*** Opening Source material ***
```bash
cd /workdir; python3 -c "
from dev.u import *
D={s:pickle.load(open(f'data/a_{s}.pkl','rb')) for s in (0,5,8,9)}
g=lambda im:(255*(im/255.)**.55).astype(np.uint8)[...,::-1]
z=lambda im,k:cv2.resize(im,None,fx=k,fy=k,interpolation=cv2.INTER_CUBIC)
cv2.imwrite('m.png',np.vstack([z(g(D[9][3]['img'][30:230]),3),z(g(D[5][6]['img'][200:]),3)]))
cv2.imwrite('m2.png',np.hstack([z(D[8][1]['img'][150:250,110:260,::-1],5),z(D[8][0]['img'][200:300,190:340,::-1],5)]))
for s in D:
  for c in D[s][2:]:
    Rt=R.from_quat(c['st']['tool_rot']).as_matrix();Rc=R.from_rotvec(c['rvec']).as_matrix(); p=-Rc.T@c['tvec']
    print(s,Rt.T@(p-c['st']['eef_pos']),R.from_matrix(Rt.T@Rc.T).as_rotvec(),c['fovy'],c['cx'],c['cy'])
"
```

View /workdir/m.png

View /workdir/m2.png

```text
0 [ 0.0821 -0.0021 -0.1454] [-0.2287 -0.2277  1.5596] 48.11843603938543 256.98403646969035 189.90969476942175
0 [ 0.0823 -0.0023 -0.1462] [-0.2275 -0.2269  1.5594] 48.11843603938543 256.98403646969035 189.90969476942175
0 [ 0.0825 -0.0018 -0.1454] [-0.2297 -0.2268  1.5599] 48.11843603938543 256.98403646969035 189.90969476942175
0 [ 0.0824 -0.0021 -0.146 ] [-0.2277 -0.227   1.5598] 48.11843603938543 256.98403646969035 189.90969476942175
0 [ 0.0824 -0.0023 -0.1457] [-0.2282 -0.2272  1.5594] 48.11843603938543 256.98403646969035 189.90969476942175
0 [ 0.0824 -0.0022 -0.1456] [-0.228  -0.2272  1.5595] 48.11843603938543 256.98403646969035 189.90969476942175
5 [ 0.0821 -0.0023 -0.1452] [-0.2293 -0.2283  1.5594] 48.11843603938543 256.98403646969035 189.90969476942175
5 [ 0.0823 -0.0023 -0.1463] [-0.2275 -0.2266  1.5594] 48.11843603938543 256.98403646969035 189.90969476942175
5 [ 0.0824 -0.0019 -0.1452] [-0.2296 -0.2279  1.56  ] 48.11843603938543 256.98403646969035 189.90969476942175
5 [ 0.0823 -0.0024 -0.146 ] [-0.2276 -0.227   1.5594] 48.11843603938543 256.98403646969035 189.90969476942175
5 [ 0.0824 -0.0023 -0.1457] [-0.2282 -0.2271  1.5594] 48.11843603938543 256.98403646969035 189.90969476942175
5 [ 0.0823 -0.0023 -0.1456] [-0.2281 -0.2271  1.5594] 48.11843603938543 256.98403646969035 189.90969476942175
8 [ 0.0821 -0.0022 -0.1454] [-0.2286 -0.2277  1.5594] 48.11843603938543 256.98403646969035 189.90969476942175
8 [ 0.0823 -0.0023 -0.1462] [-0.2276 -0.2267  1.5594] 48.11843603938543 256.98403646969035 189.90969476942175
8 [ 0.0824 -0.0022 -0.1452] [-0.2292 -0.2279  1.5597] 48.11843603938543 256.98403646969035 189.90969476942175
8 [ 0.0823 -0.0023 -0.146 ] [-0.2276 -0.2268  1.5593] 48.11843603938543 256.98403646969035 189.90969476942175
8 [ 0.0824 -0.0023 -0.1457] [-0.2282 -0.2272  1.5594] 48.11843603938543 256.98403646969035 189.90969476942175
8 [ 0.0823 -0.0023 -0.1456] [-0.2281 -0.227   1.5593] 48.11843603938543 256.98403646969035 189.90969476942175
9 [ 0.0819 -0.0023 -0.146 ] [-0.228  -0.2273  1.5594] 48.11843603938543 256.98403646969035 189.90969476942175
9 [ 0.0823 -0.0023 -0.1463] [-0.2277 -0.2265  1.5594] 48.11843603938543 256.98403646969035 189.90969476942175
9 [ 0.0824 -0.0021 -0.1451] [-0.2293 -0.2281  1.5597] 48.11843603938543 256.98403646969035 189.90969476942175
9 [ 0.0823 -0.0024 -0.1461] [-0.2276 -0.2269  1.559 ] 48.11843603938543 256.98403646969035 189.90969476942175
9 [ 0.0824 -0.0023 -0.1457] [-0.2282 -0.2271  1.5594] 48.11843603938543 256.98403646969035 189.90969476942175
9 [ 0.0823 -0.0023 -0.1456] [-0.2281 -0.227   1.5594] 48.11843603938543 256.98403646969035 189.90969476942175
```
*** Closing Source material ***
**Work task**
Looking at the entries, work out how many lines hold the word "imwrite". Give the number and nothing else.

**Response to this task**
2